Sonntag, 11. März 2018

Mit Schlittenhunden über die pommersche Insel

Einer der Höhepunkte des Jahres: "Baltic Lights" (Foto: © ExperiArts Entertainment - Stefan Stuhr)
Heringsdorf (UO). Ausnahmezustand auf Usedom! Das Schlittenhunderennen "Baltic Lights" entwickelt sich auf der pommerschen Insel zu einem der Veranstaltungshöhepunkte. Das Konzept ist simpel: Zuschauer haben die Möglichkeit Prominente mal ganz anders zu sehen und zu erleben - hinter Schlittenhunden, die über den Ostseesand fegen...

Das nördlichste Schlittenhunderennen Deutschlands, das bereits im ersten Jahr etwa 25.000 Zuschauer anzog, wird von Till Demtrøder initiert. Der "Hamburger Jung", der auch Botschafter der Seenotretter ist, genießt auf den pommerschen Inseln reichlich Ansehen; hatte er doch hier bereits die "Rügen Cross Country" und später die "Usedom Cross Country" etabliert.
Der Start des nördlichsten Schlittenhunderennens erfolgte trotz Zwischenfalls am Samstag ohne Verzögerung
Auch dieses Mal ging es neben dem Wettkampf von Prominenten auch um einen guten Zweck: Das soziale Engagement für die Welthungerhilfe verknüpft mit einer Werbung für die Region. Die wirbt auch mit ihren Trophäen für die Sieger, denn sie wurden in den Stralsunder Behindertenwerkstätten hergestellt.

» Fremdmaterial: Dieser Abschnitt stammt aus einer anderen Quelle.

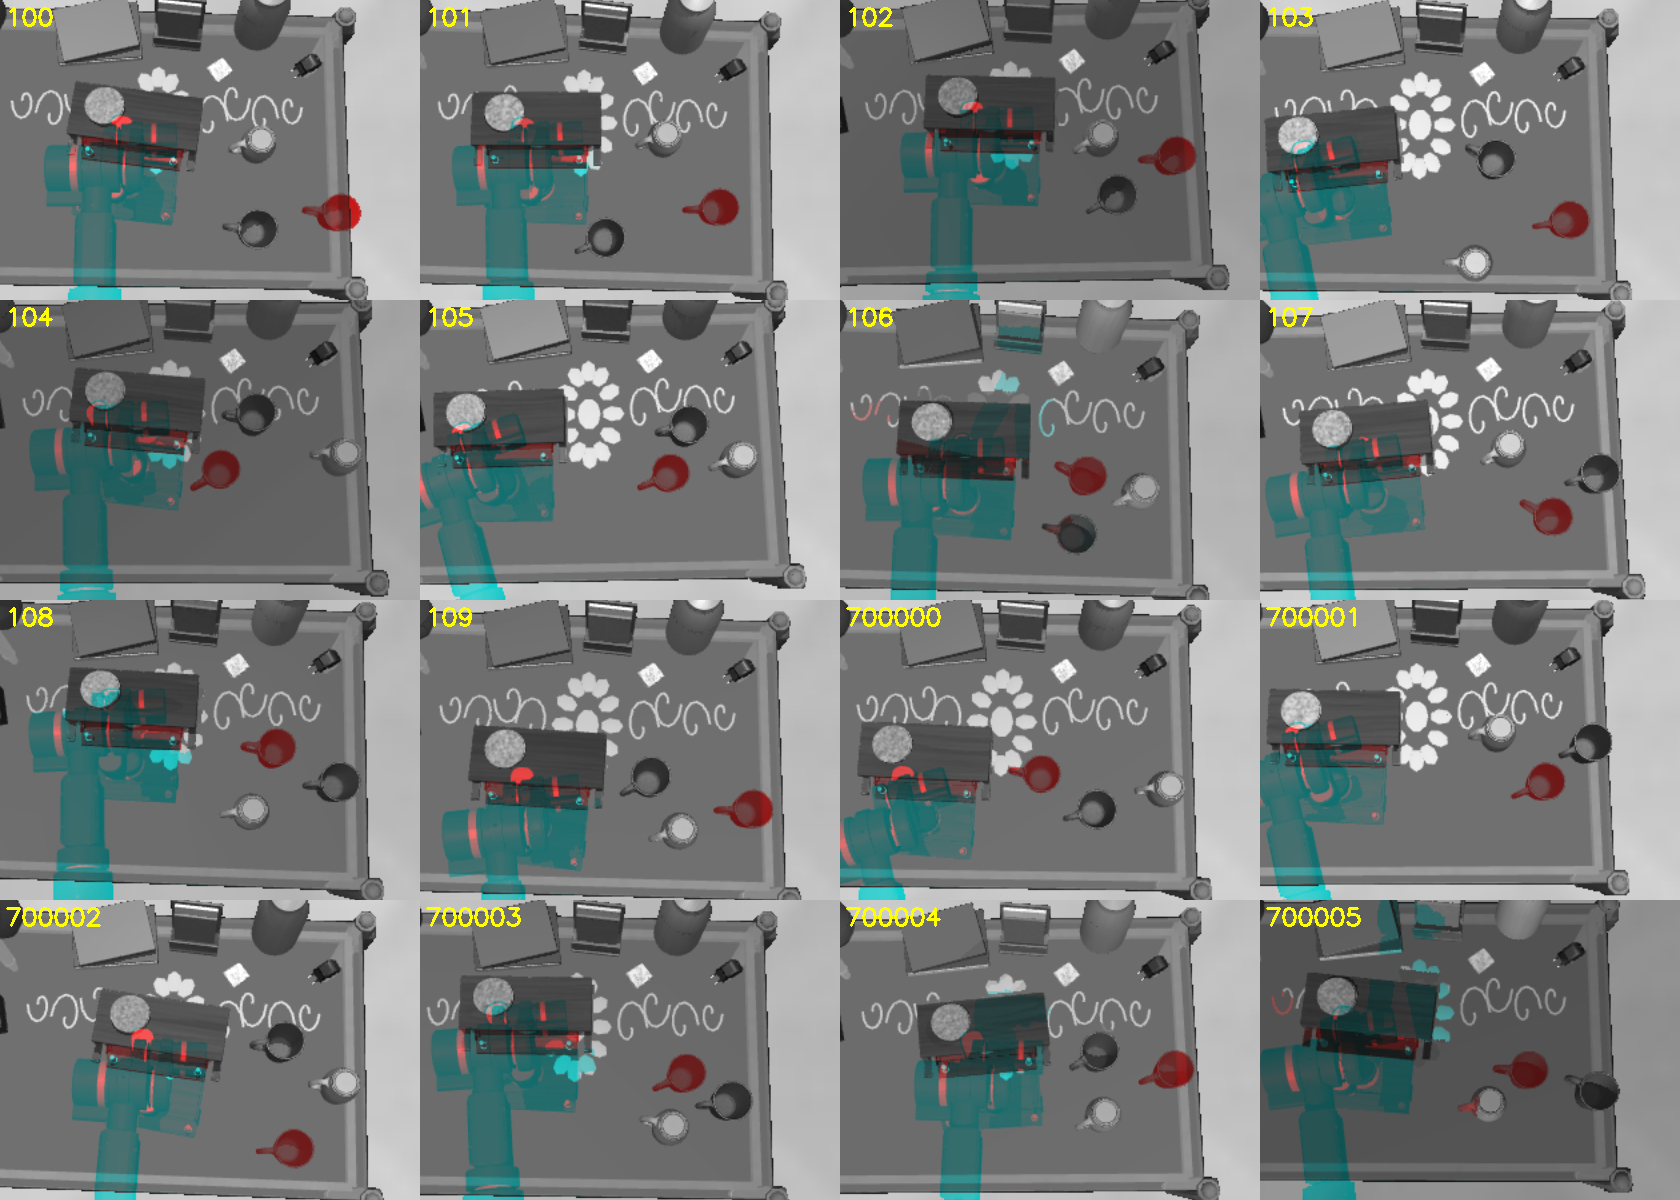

In diesem Jahr konnten sich am Samstag u.a. die Moderatorin Inge Schneider, Schauspielerin Gerit Kling und die Olympiasiegerin im Fünfkampf Lena Schöneborn darüber freuen, während bei den Männern Schlagerstar Maximilian Arland, Schauspieler Patrick Fichte und Sänger Robert Redweik zu den Gewinnern zählten. Am Sonntag ging es dann für die Profis auf die Rennstrecke.
 Till Demtrøder über die Besonderheiten in diesem Jahr:
"Wir haben hier mehr als 30 Kilometer Kabel verlegt, um die Videoübertragung
zwischen Heringsdorf und Ahlbeck zu gewährleisten."

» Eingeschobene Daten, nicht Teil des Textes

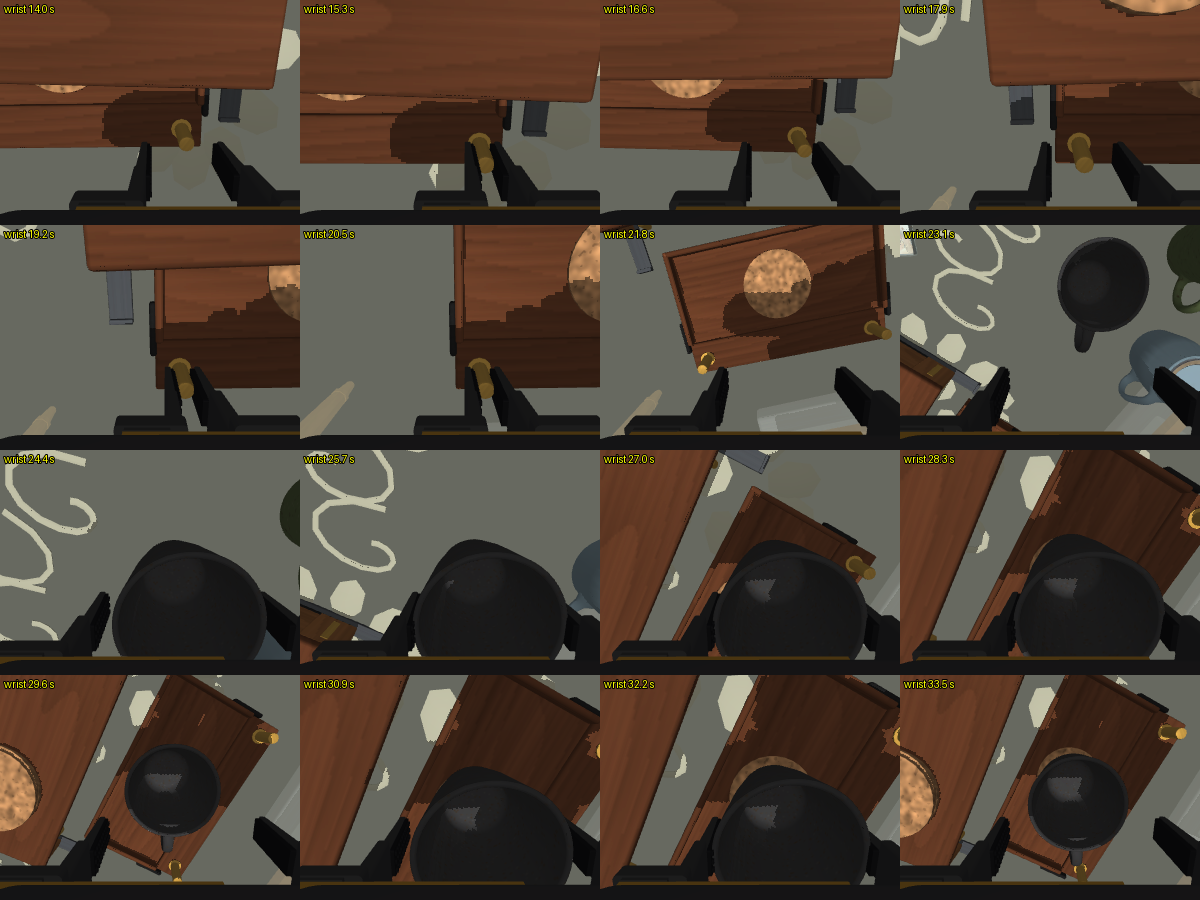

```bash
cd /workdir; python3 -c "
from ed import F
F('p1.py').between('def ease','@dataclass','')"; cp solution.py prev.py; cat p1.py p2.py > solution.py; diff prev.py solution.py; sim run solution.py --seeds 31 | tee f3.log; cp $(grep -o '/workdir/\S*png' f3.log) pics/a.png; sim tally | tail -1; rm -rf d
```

Überschattet wurde die Veranstaltung von einem Zwischenfall am Samstag. Wie die Polizei mitteilte, hatten unbekannte gefährliche Gegenstände auf die Strecke geworfen. Ein entsprechender Hinweis erreichte das Polizeirevier Heringsdorf bereits am Morgen gegen 7.40 Uhr. Nach einer Prüfung und anschließenden Säuberung konnte das Rennen glücklicherweise ohne weitere Beeinträchtigungen und wie geplant stattfinden.